Furthermore, the very idea that Congress and the U.S. Department of Education were stigmatizing schools as failures and closing them was outrageous. I worked in the US ED. There are many very fine career civil servants there, but very few educators. In Congress, the number of experienced educators is tiny. Schools can’t be reformed or fixed by the President, Congress, and the Department of Education.

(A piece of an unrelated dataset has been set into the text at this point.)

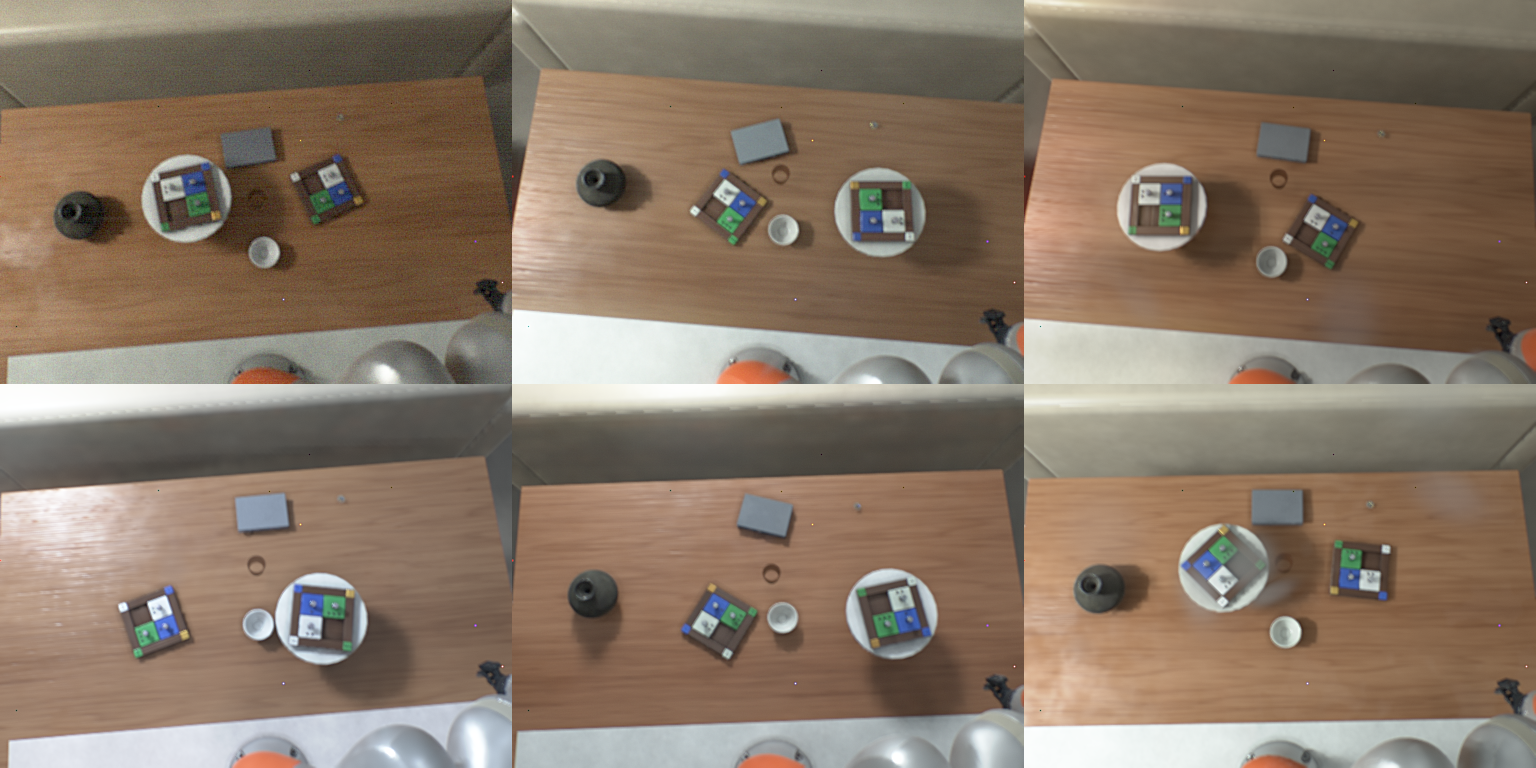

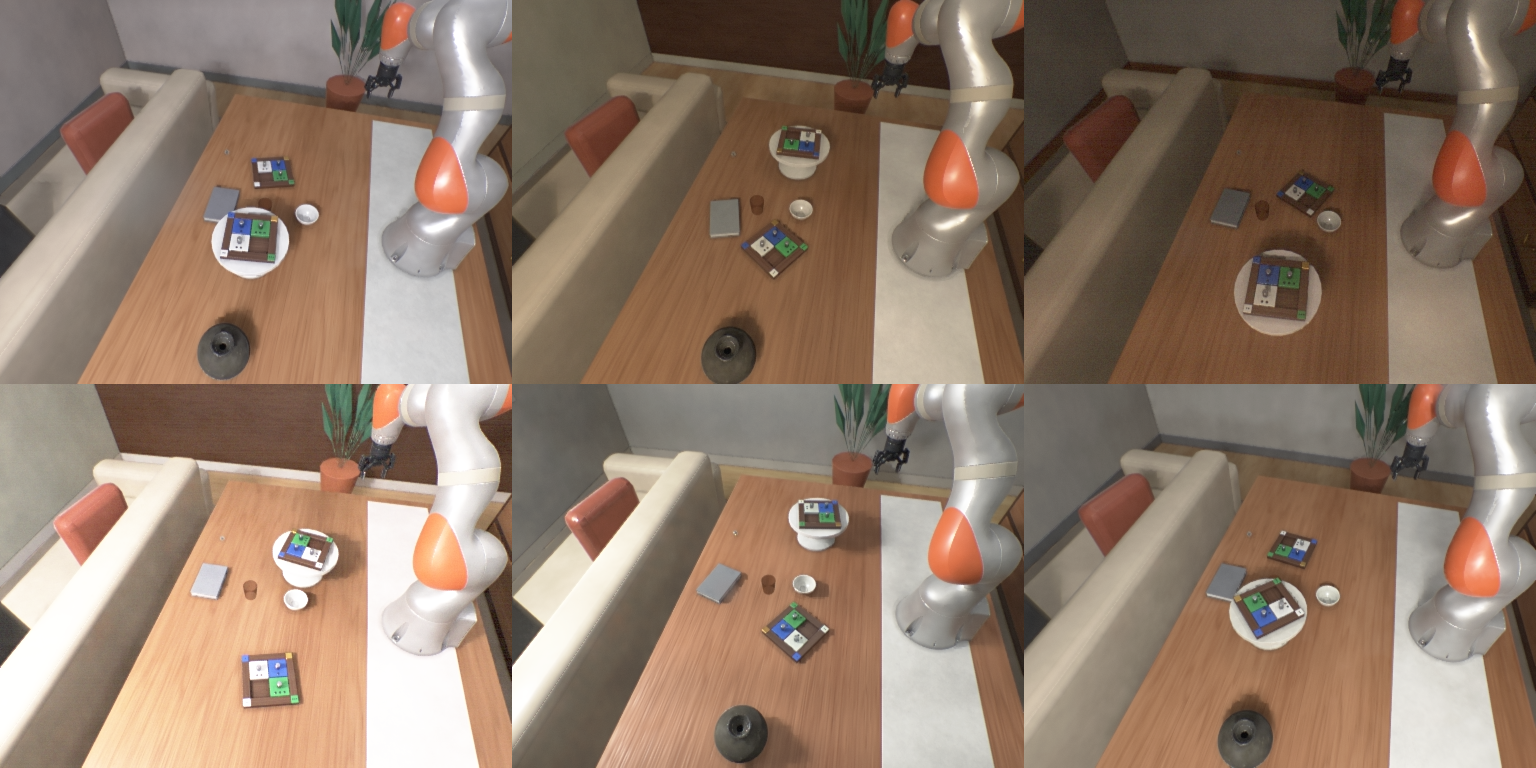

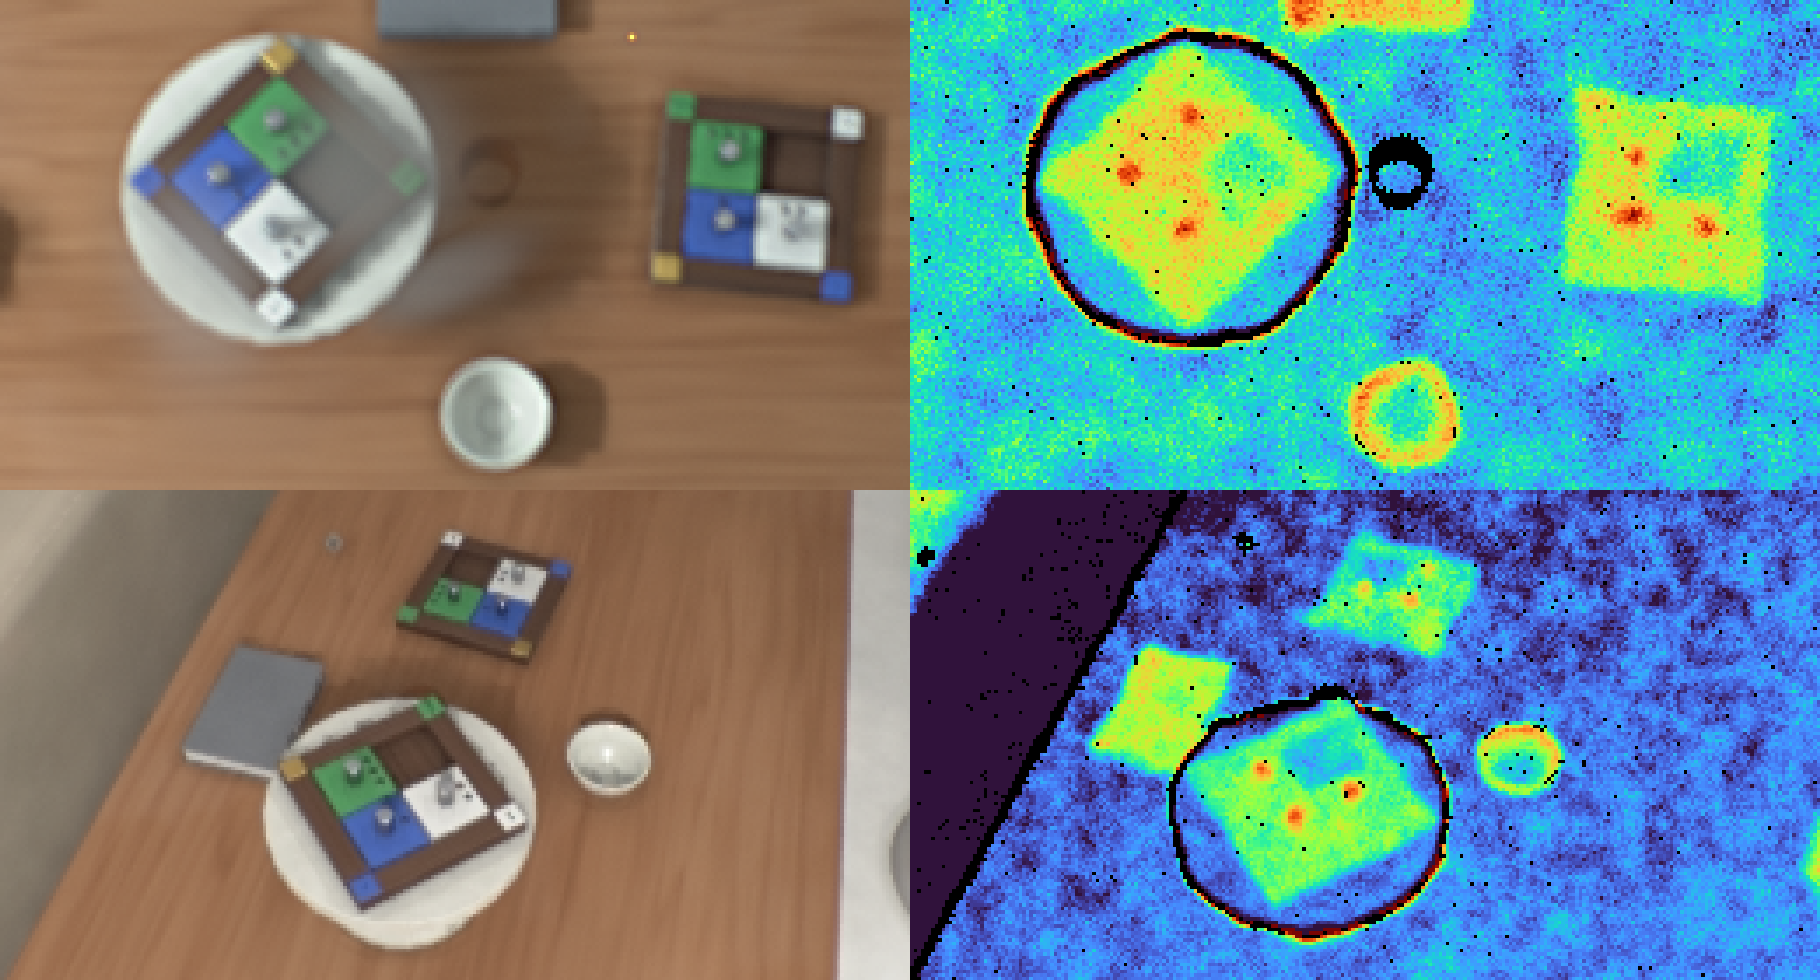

NCLB and Race to the Top were cut from the same cloth: Contempt for professional educators, indifference to the well-established fact that test scores are highly correlated with family income, and a deep but misguided belief that punishing educators and closing schools were cures for low test scores. Both the law (NCLB) and the program (RTTT) were based on the assumption that rewards and punishments directed at teachers and principals would bring about an educational renaissance. They were wrong. On the day that the Obama administration left office, the U.S. Department of Education quietly released a study acknowledging that Race to the Top, having spent billions on “test-and-punish” strategies, had no significant impact on test scores.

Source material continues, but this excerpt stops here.